Displaying remarkable grace and dignity under the circumstances, the people she understood to be her family brought cups of tea and slices of cake to the journalists camped outside their home in west Dublin, waiting for the results of a DNA test. Britain’s Daily Star carried the media frenzy to its logical conclusion by suggesting that the girl might, in fact, prove to be Madeleine McCann (having already floated the same theory about ‘Maria’ on the other side of the continent).

Disappointed to learn that neither child had been the victim of kidnapping, the ‘I’m not racist, but...’ fraternity changed tack: social media have been well-stocked over the last few days with people insisting that the Gardaí would have acted in exactly the same way if they had received a call about a white Irish family whose child did not have the same colour hair as her parents (Shatter set the tone for this line of argument by suggesting that the police were ‘damned if they do and damned if they don’t’).

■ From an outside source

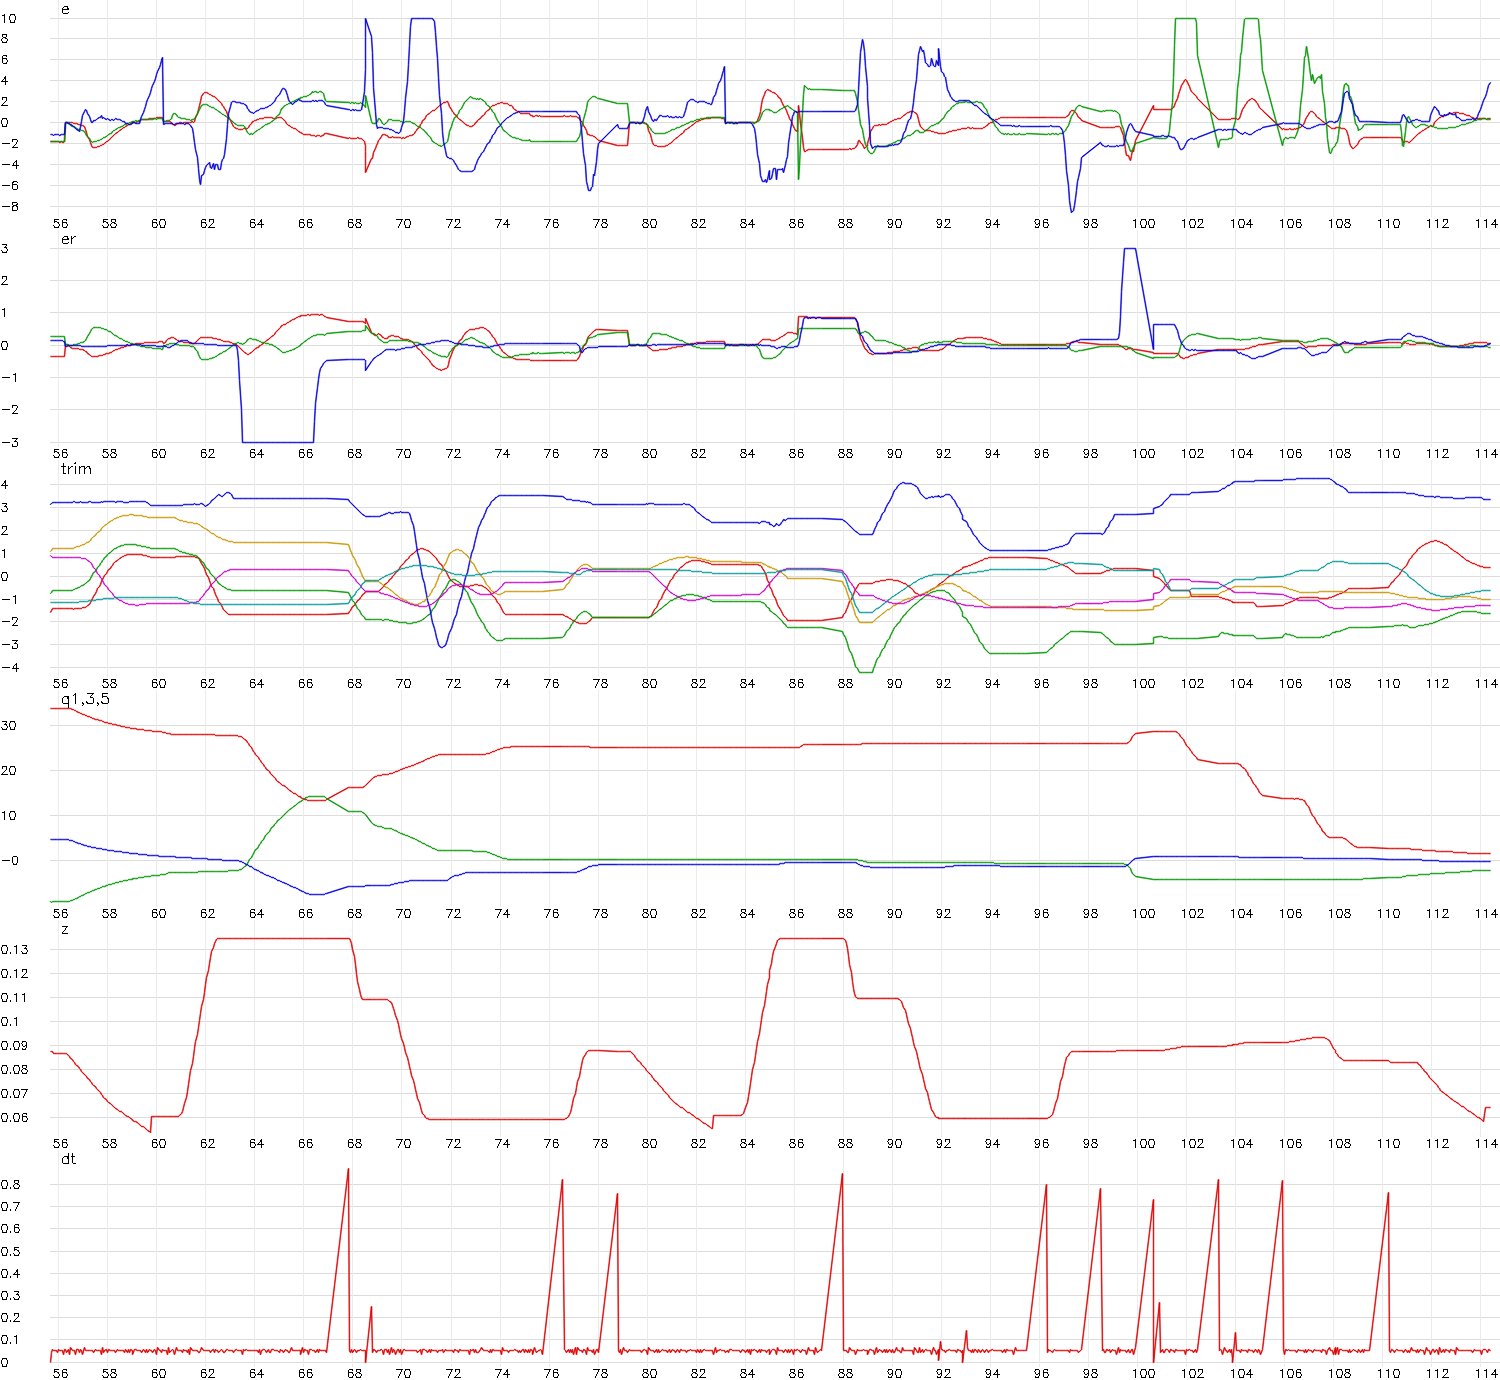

The Gardaí and the Health Services Executive are now investigating their own behaviour; a more illuminating report may come from Emily Logan, the children’s ombudsman, who has promised not to ‘rubber-stamp’ the internal inquiries. Government ministers have solemnly urged everyone not to jump to conclusions.

There has been little evidence of soul-searching on the part of the media, and it surely won’t be long before another courageous truthteller sharpens his pen to inform us about neighbourhoods that are ‘plagued’ by ‘Roma gypsies’. Irish journalism has long been dependent on ‘political correctness gone mad’ clichés imported from across the water, and can hardly be expected to do without them in these times of fiscal retrenchment.